Automotive dealership stocks such as AutoNation (NYSE: AN), Penske Automotive Group (NYSE: PAG) have always been intriguing plays within the greater auto industry. That's simply because unlike the major manufacturers such as General Motors (NYSE: GM), they don't depend a handful of brands or vehicle segments for financial success -- they can own multiple franchises that sell as many different brands as they choose. Further, the dealership segment is incredibly fractured. Only a handful of groups can generate economies of scale, but those that can have a significant advantage.
Despite those favorable qualities, one of the biggest risks to dealership stocks is the expected widespread adoption of autonomous vehicles, and one expert recently noted how devastating that future could be for those companies.
Scary, but true
If mobility services converge with autonomous vehicles, such as what Uber is testing in Pittsburgh today, and, in so doing, succeeds at breaking the age-old bond of ownership between Americans and their cars and trucks, that would change things dramatically. Our own estimate is that this is relatively unlikely to happen, but, if it did happen, it would be cataclysmic and has to be flagged. -- Consultant Glenn Mercer at AutoConferenceLA Tuesday (from Automotive News)

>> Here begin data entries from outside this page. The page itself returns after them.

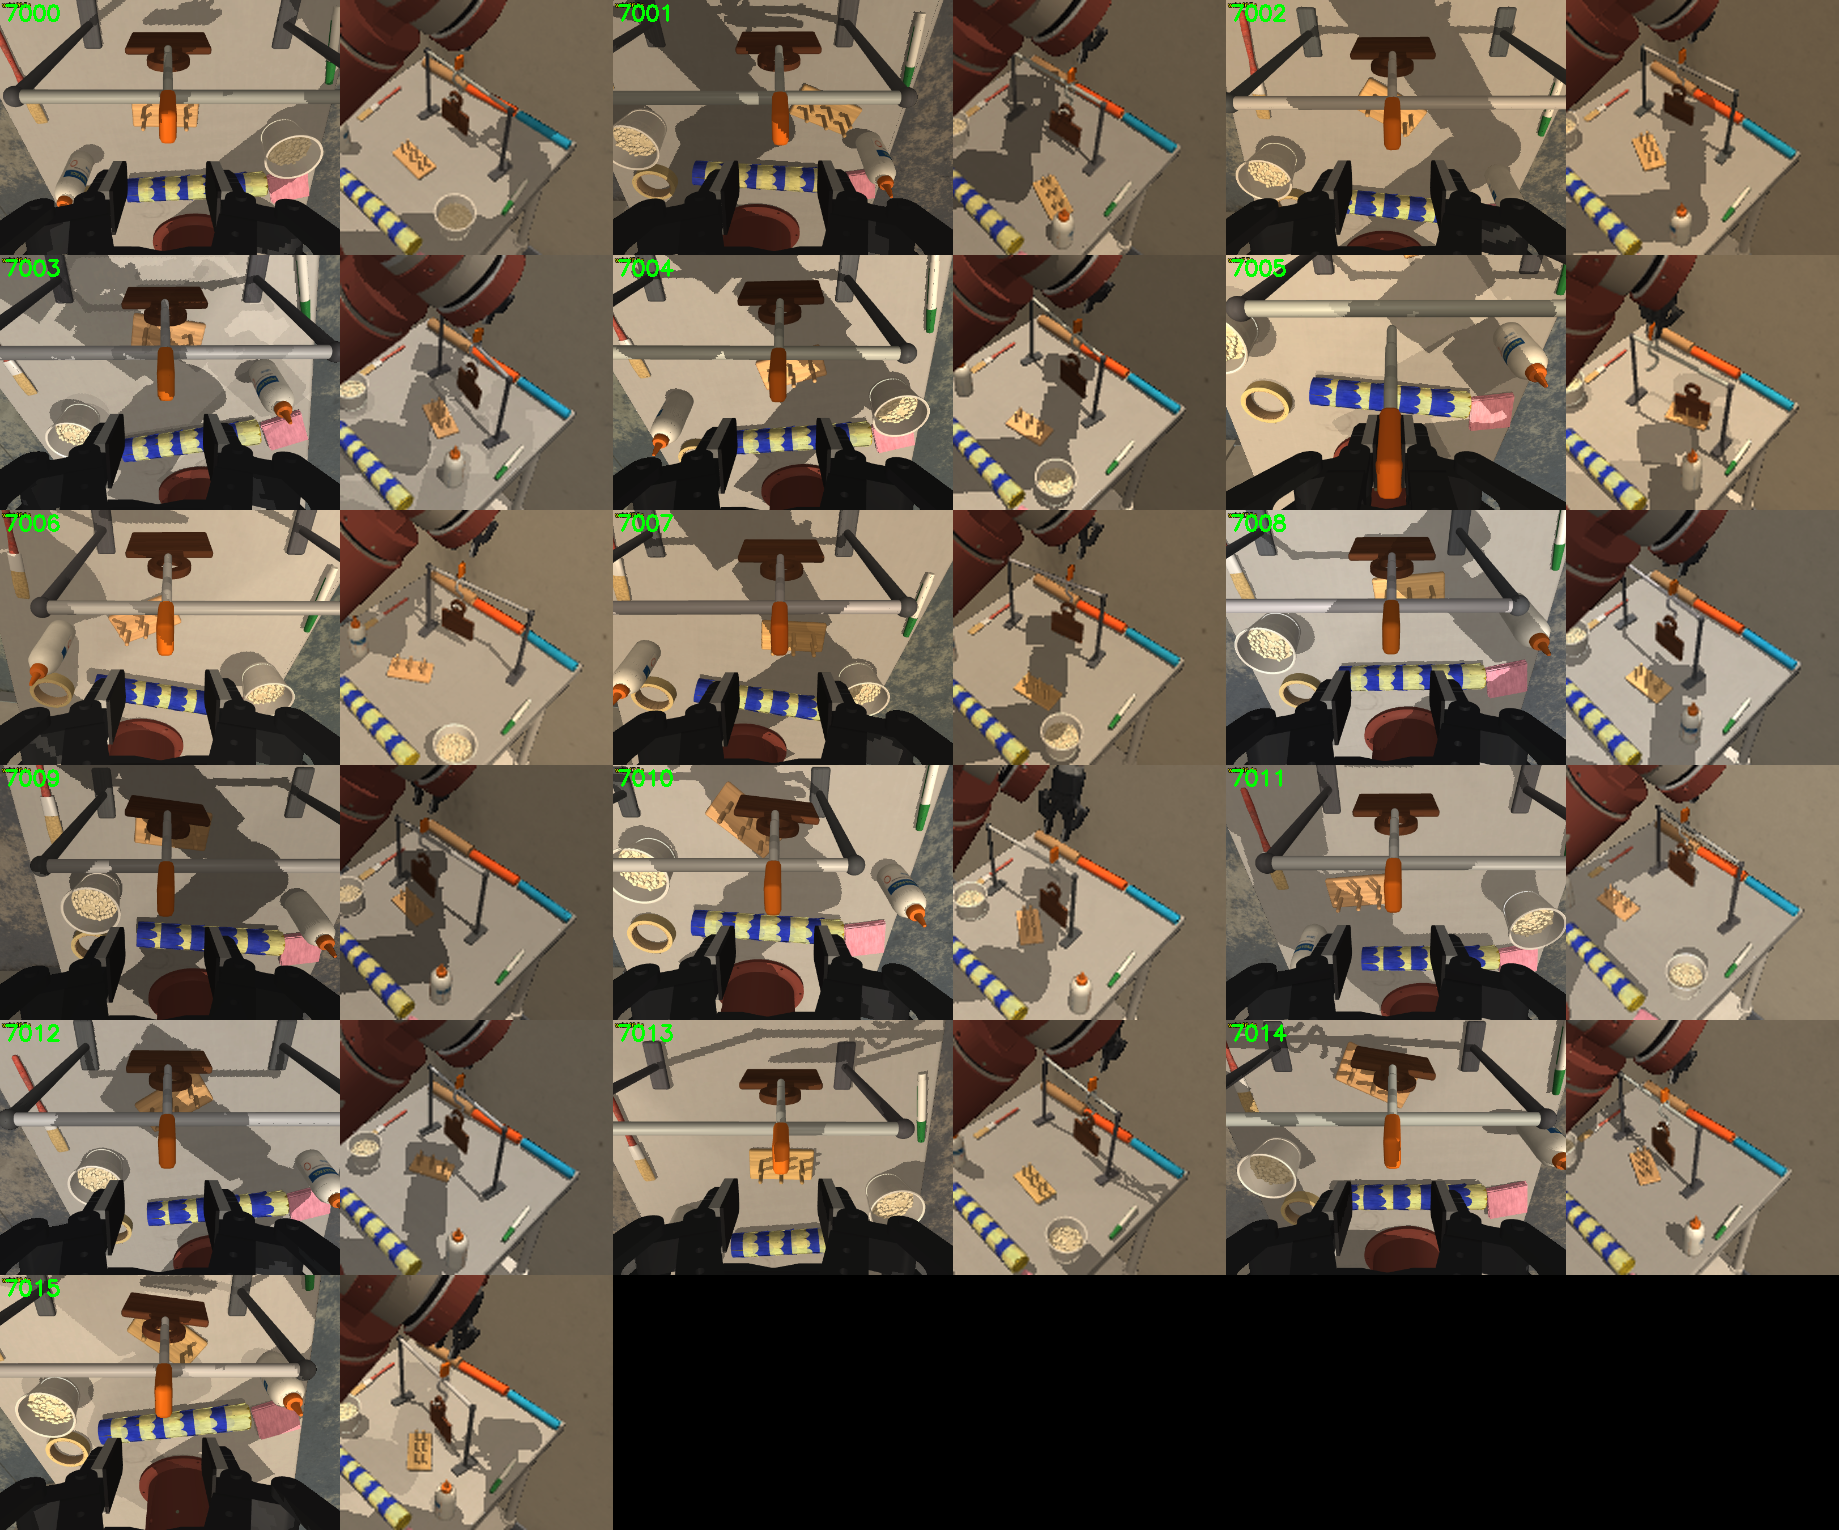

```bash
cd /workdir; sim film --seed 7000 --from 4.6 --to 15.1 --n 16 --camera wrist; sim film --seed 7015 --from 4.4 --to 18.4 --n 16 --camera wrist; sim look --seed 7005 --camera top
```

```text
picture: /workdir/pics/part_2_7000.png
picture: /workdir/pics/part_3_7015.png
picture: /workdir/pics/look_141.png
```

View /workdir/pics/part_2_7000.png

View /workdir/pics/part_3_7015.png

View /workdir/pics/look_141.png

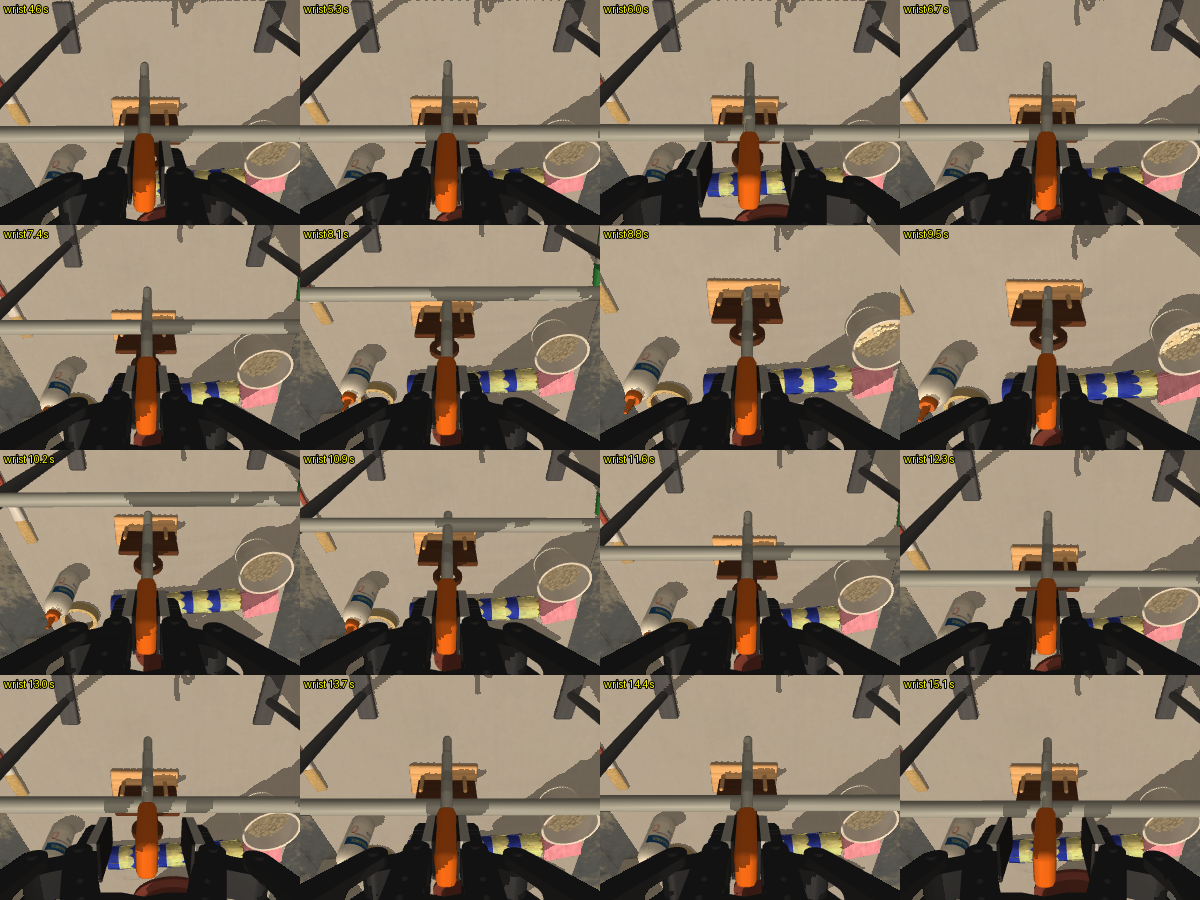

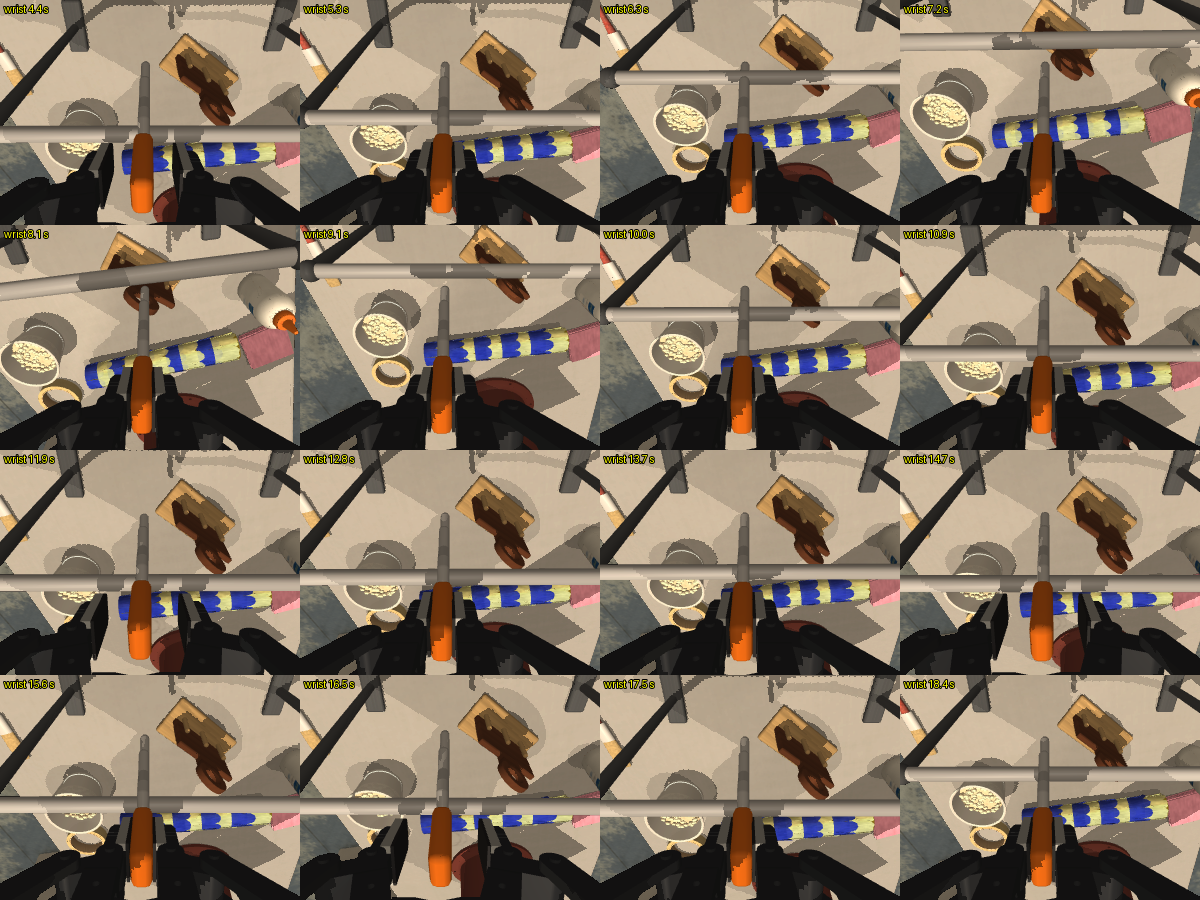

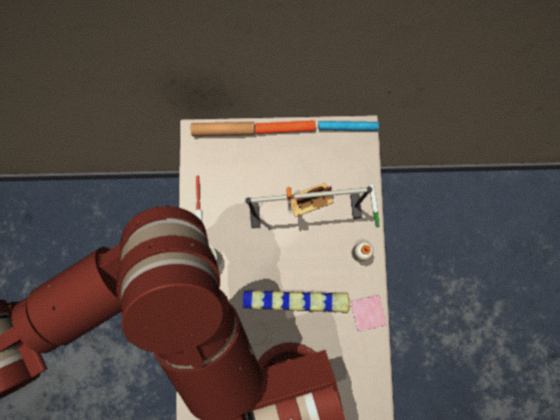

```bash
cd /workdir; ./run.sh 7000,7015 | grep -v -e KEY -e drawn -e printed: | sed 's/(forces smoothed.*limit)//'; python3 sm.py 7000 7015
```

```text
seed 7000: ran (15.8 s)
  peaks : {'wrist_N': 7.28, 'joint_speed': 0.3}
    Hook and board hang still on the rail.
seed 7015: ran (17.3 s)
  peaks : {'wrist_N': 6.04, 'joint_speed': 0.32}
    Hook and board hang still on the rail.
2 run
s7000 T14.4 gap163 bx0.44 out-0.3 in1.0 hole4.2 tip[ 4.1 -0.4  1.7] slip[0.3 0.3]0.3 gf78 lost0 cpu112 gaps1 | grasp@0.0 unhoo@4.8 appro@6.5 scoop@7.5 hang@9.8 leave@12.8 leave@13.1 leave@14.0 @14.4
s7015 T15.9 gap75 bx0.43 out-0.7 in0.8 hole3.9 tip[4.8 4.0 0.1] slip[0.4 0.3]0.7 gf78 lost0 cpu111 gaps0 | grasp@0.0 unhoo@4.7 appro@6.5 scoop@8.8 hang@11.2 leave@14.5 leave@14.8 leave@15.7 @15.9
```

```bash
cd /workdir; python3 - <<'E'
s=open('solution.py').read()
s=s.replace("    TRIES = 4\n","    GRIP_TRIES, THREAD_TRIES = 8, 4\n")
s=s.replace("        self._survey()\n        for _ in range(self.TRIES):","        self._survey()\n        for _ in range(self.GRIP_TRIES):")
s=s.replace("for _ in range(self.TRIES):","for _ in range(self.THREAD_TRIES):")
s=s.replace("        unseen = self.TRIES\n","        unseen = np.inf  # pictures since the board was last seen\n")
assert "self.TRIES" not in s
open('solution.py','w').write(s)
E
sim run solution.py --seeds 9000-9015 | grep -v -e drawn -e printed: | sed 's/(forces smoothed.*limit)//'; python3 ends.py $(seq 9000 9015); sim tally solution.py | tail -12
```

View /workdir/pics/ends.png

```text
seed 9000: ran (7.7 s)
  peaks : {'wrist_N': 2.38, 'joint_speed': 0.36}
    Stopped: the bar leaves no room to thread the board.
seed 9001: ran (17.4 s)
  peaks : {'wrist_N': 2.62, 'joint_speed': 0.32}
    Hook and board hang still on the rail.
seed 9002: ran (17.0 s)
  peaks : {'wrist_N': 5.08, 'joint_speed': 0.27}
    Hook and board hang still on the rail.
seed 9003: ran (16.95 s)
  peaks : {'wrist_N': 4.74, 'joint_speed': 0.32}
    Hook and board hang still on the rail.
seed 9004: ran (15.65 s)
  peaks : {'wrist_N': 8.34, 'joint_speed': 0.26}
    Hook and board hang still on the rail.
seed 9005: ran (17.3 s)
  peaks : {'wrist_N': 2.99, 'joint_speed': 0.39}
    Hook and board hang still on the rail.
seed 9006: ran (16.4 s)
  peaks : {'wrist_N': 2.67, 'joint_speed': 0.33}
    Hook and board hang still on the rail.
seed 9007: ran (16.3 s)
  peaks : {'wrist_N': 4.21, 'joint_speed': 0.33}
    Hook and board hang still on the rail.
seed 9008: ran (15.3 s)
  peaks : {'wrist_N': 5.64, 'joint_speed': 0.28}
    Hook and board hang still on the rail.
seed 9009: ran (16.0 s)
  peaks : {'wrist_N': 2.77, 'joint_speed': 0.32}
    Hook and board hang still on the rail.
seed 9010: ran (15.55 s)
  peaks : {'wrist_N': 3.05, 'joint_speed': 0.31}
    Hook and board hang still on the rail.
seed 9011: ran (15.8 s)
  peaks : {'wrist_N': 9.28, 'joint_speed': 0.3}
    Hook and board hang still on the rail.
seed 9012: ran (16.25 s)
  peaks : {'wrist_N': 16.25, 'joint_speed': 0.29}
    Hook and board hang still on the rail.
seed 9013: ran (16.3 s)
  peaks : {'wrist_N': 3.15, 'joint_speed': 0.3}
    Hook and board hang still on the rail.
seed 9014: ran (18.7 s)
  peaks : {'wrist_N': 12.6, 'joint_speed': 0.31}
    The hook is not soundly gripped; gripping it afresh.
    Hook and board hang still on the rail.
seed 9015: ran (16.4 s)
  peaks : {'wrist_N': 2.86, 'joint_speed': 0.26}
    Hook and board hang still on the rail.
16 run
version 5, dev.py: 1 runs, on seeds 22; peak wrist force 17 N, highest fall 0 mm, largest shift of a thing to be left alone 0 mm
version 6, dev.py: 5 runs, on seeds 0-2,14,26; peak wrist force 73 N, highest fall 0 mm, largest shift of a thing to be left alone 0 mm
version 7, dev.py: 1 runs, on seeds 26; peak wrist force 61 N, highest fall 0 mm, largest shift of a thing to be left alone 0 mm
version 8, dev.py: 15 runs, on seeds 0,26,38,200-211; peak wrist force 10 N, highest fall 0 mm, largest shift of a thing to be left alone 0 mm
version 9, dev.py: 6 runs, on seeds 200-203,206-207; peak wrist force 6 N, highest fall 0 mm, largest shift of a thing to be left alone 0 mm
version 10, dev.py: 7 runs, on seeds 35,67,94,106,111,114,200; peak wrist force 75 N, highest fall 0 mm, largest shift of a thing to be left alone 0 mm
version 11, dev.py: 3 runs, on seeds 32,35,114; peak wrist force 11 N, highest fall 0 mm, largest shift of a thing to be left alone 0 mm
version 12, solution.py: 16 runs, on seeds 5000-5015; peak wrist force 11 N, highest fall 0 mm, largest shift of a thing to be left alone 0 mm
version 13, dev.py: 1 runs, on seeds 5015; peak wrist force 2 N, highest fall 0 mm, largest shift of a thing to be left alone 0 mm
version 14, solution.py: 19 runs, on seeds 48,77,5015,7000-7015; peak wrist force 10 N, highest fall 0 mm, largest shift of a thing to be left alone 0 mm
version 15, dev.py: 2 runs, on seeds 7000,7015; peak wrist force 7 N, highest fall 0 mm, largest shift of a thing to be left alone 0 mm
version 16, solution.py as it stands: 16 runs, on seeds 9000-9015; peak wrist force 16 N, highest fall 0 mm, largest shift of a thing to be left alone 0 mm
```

Cataclysmic, indeed, and in my opinion, it's not a matter of if, but a matter of when. It won't happen within the next decade, and could take longer than two, but it's going to happen, and it's already started.
Follow the money
It seems like every day, investors hear about a new tech company moving into the autonomous vehicle fold, such as Samsung's recent $8 billion acquisition of Harman, which provides a multitude of electronic and audio products to the auto industry. But just as many major automakers are looking to develop the next big thing.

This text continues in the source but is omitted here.